The intellectual who aspires to this role may use the rhetoric of revolutionary socialism or of welfare-state social engineering in pursuit of his vision of a “meritocracy” in which knowledge and technical ability confer power.
He may represent himself as part of a “revolutionary vanguard” leading the way to a new society or as a technical expert applying “piecemeal technology” to the management of a society that can meet its problems without fundamental changes.
For some, the choice may depend on little more than an assessment of the relative strength of competing social forces. It comes as no surprise, then, that quite commonly the roles shift; the student radical becomes the counterinsurgency expert.

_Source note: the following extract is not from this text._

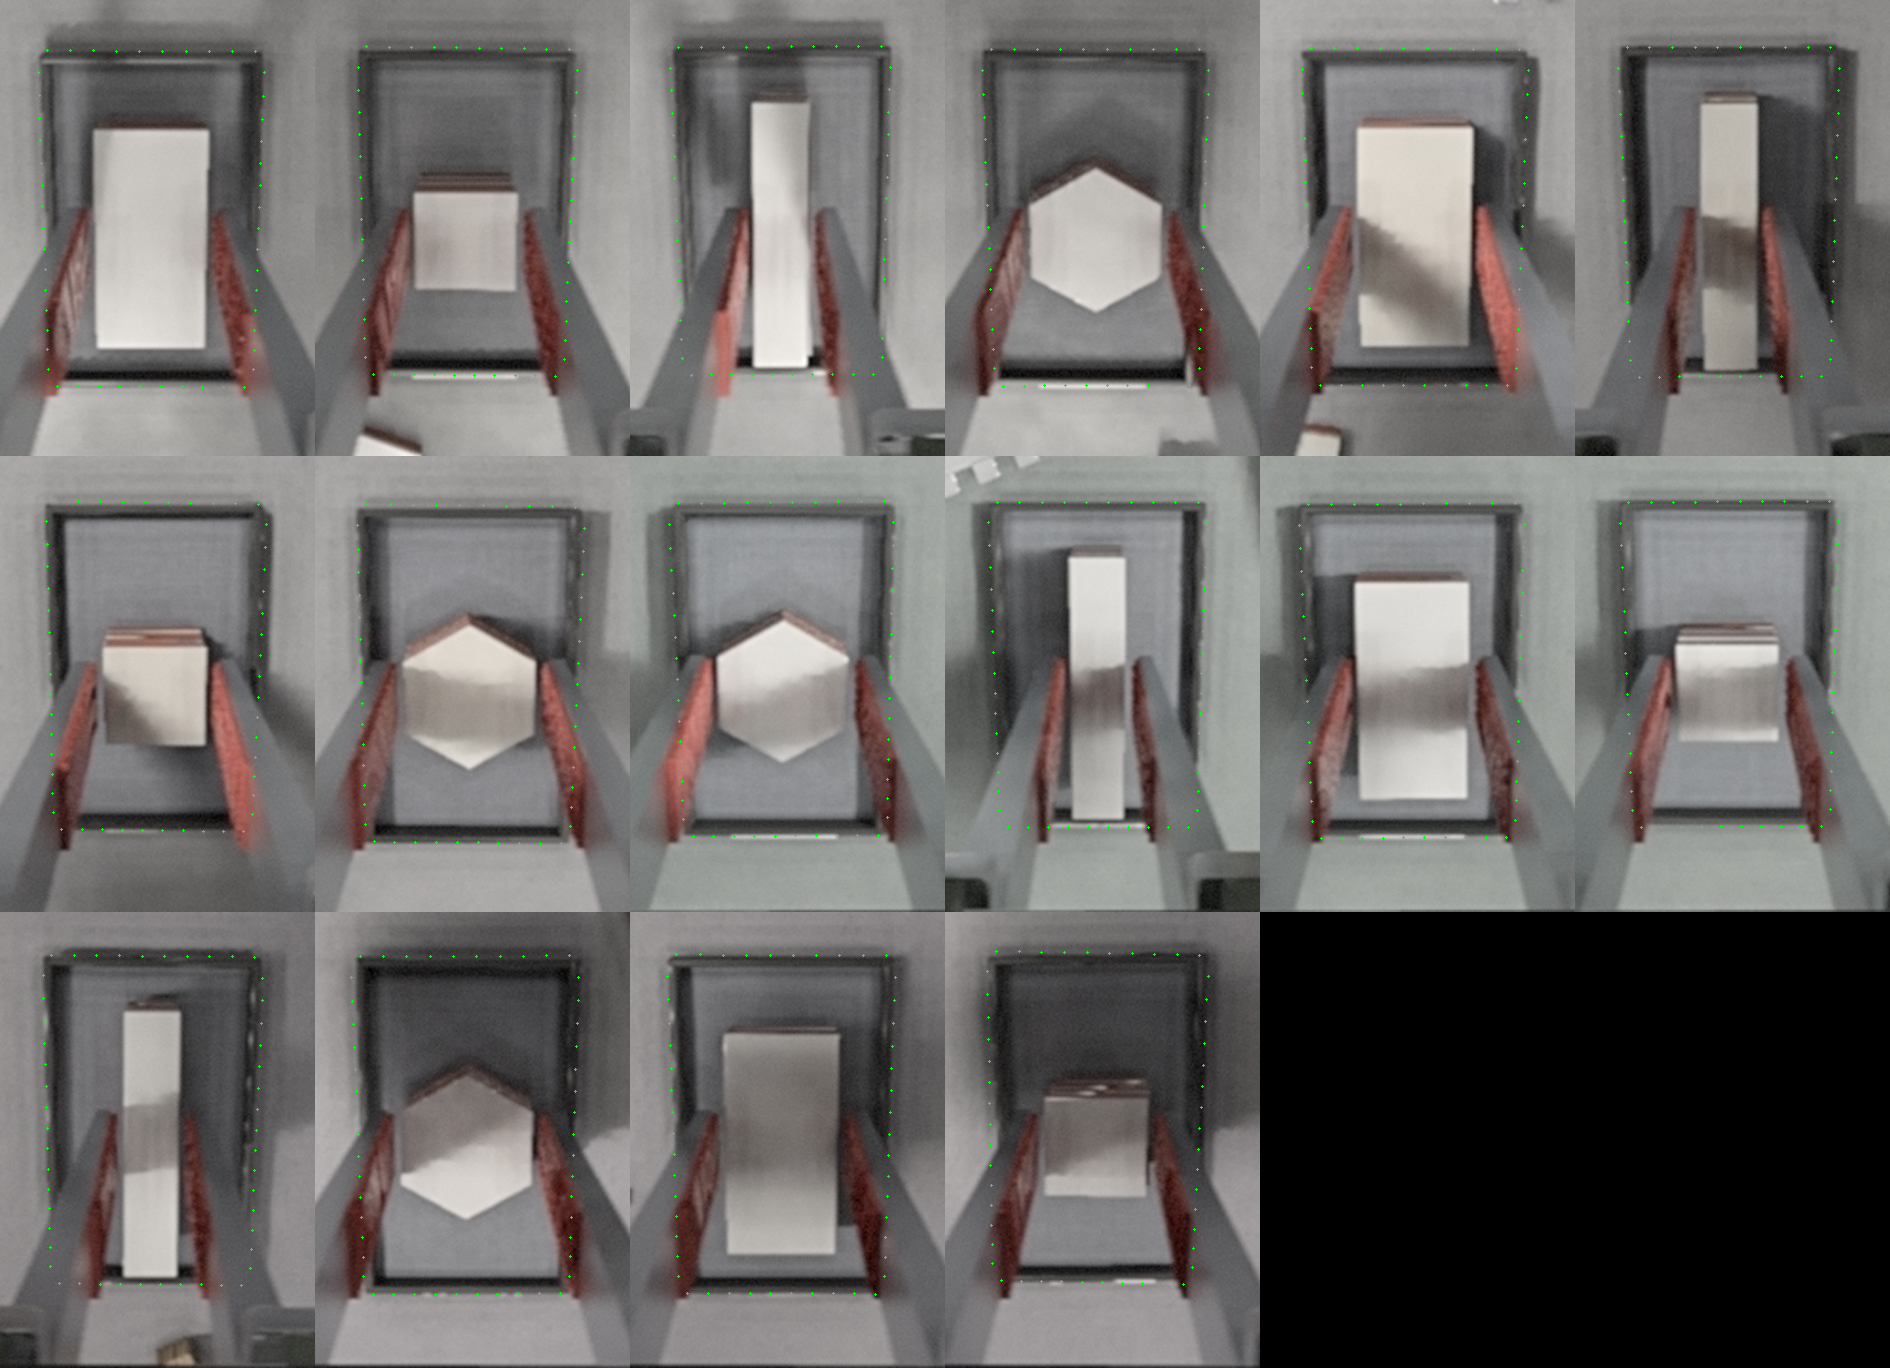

His claims must, in either case, be viewed with suspicion: He is propounding the self-serving ideology of a “meritocratic elite” that, in Karl Marx’s phrase (applied, in this case, to the bourgeoisie), defines “the special conditions of its emancipation [as] the general conditions through which alone modern society can be saved.”
The role of intellectuals and radical activists, then, must be to assess and evaluate, to attempt to persuade, to organize, but not to seize power and rule. In 1904, Rosa Luxemburg wrote, “Historically, the errors committed by a truly revolutionary movement are infinitely more fruitful than the infallibility of the cleverest Central Committee.”
These remarks are a useful guide for the radical intellectual. They also provide a refreshing antidote to the dogmatism so typical of discourse on the left, with its arid certainties and religious fervor regarding matters that are barely understood – the self-destructive left-wing counterpart to the smug superficiality of the defenders of the status quo who can perceive their own ideological commitments no more than a fish can perceive that it swims in the sea.
It has always been taken for granted by radical thinkers, and quite rightly so, that effective political action that threatens entrenched social interests will lead to “confrontation” and repression. It is, correspondingly, a sign of intellectual bankruptcy for the left to seek to construct “confrontations”; it is a clear indication that the efforts to organize significant social action have failed.
Particularly objectionable is the idea of designing confrontations so as to manipulate the unwitting participants into accepting a point of view that does not grow out of meaningful experience, out of real understanding. This is not only a testimony to political irrelevance, but also, precisely because it is manipulative and coercive, a proper tactic only for a movement that aims to maintain an elitist, authoritarian form of organization.
The opportunities for intellectuals to take part in a genuine movement for social change are many and varied, and I think that certain general principles are clear. Intellectuals must be willing to face facts and refrain from erecting convenient fantasies.
They must be willing to undertake the hard and serious intellectual work that is required for a real contribution to understanding. They must avoid the temptation to join a repressive elite and must help create the mass politics that will counteract – and ultimately control and replace – the strong tendencies toward centralization and authoritarianism that are deeply rooted but not inescapable.
They must be prepared to face repression and to act in defense of the values they profess. In an advanced industrial society, many possibilities exist for active popular participation in the control of major institutions and the reconstruction of social life.
To some extent, we can create the future rather than merely observing the flow of events. Given the stakes, it would be criminal to let real opportunities pass unexplored.
This article is adapted from the essay, “Knowledge and Power: Intellectuals and the Welfare-Warfare State,” which appeared in the 1970 book The New Left, edited by Priscilla Long. The essay is reprinted in Masters of Mankind: Essays and Lectures, 1969-2013 by Noam Chomsky.